Неолиберальная политика вполне логично пытается уничтожить советские институты, но, увы, она органически неспособна создать свои собственные, в духе идей того же Шумпетера. В результате борьба либералов против советского образования на практике оборачивается и не может быть ничем иным, кроме как попыткой уничтожения массового образования вообще, борьба против советской медицины является борьбой против современной системы здравоохранения, а отказ от советской жилищной политики предполагает отсутствие жилищной политики как таковой.

Совершенно ясно, что со своей стороны борьба за сохранение образования, здравоохранения, других социальных и трудовых прав не может быть ничем иным, как борьбой против всего комплекса неолиберальной политики и не может завершиться успехом до тех пор, пока не будет уничтожен как минимум неолиберализм, если и не капитализм вообще.

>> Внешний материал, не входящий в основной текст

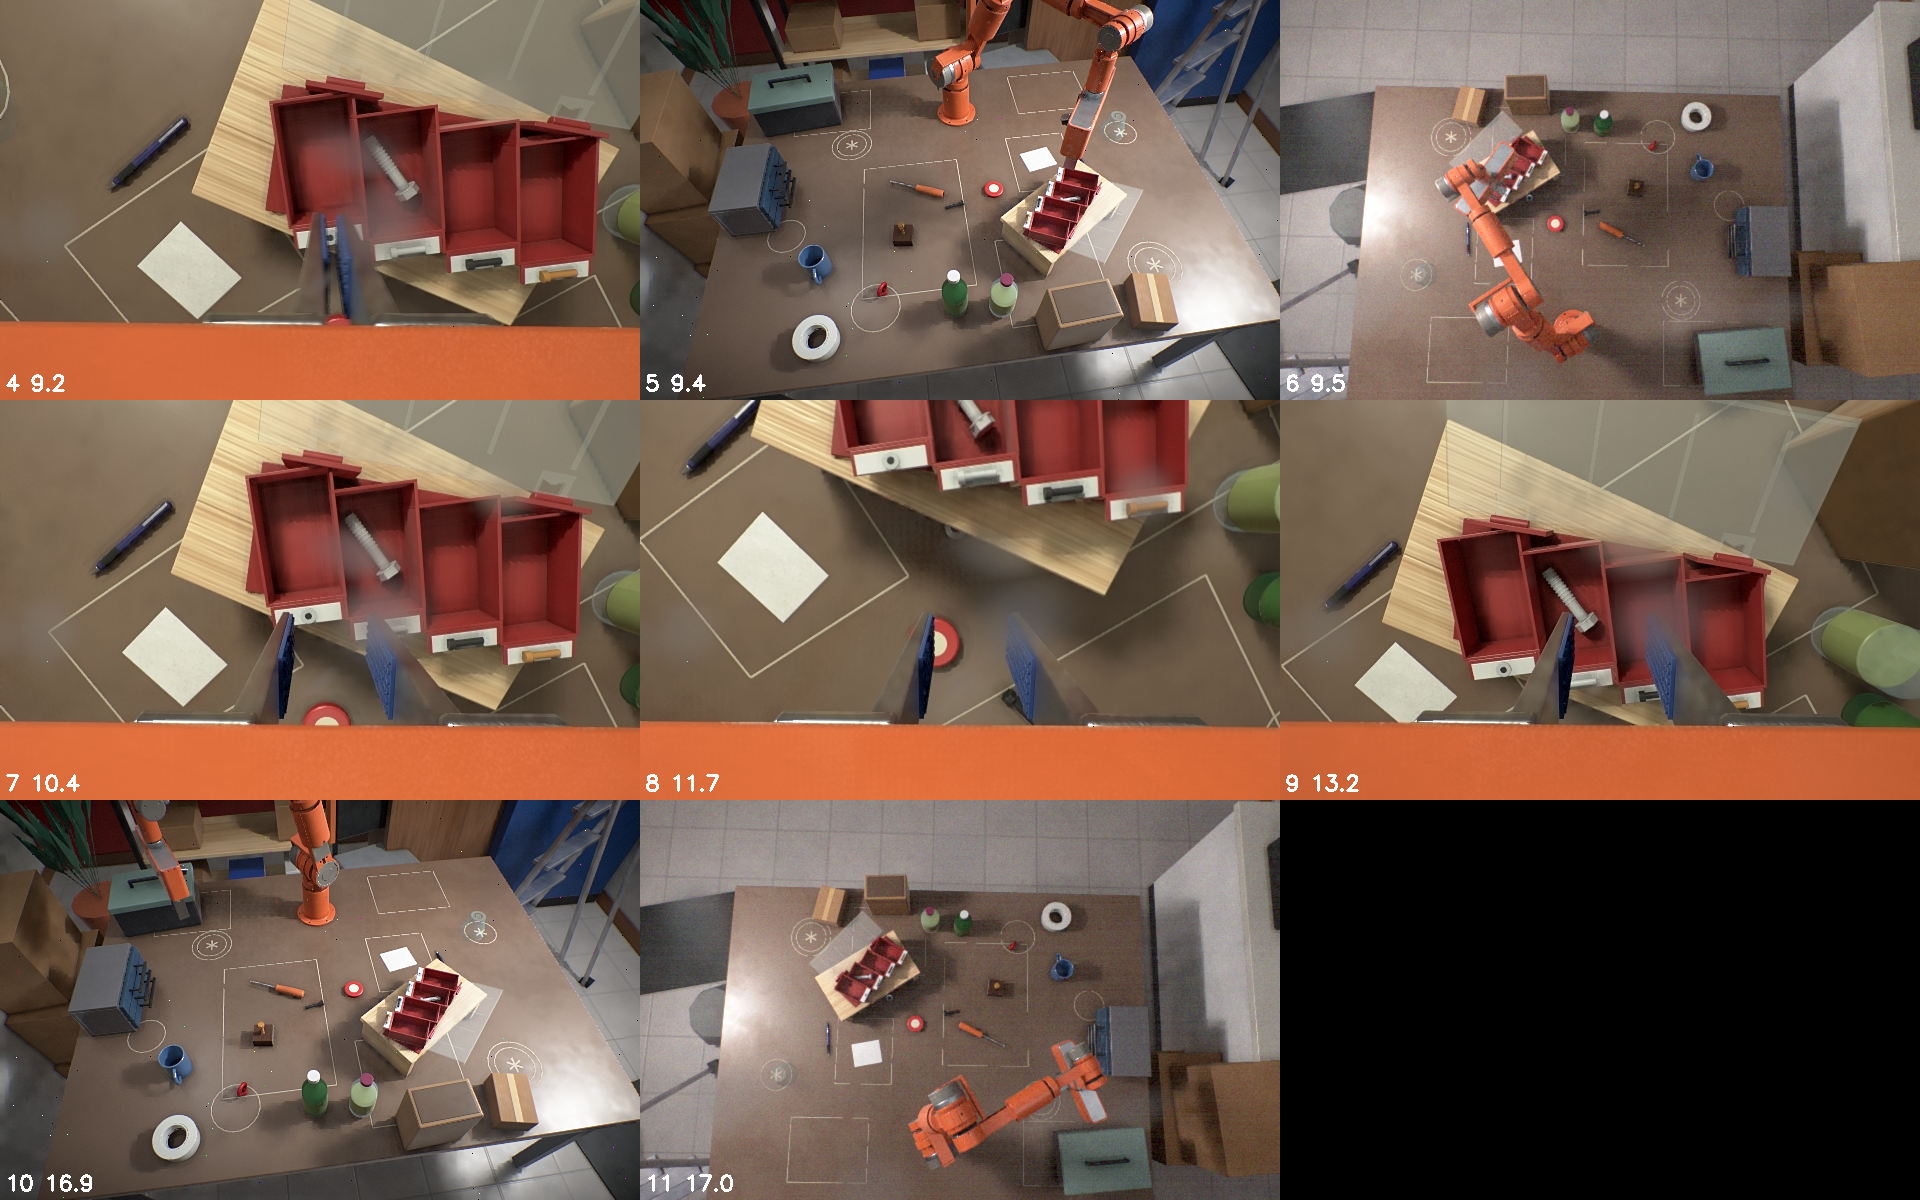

Однако это отнюдь не значит, будто проработку конкретных вопросов мы можем заменить общими антибуржуазными лозунгами и призывами к сопротивлению. Именно потому, что ставки в этой борьбе чрезвычайно высоки, необходим чёткий и детальный анализ ситуации, понимание реальных проблем и противоречий на местах, поиск конкретных отраслевых стратегий, которые могли бы консолидировать различные слои общества вокруг новой радикальной программы, отражающей их потребности и интересы.

Социальный диагноз, позволяющий констатировать и системно осмыслить социальную болезнь, поразившую Россию (и не только её одну), — первый шаг к общественному диалогу и выстраиванию общественно-политических коалиций, которые станут рано или поздно опорой нового левого движения.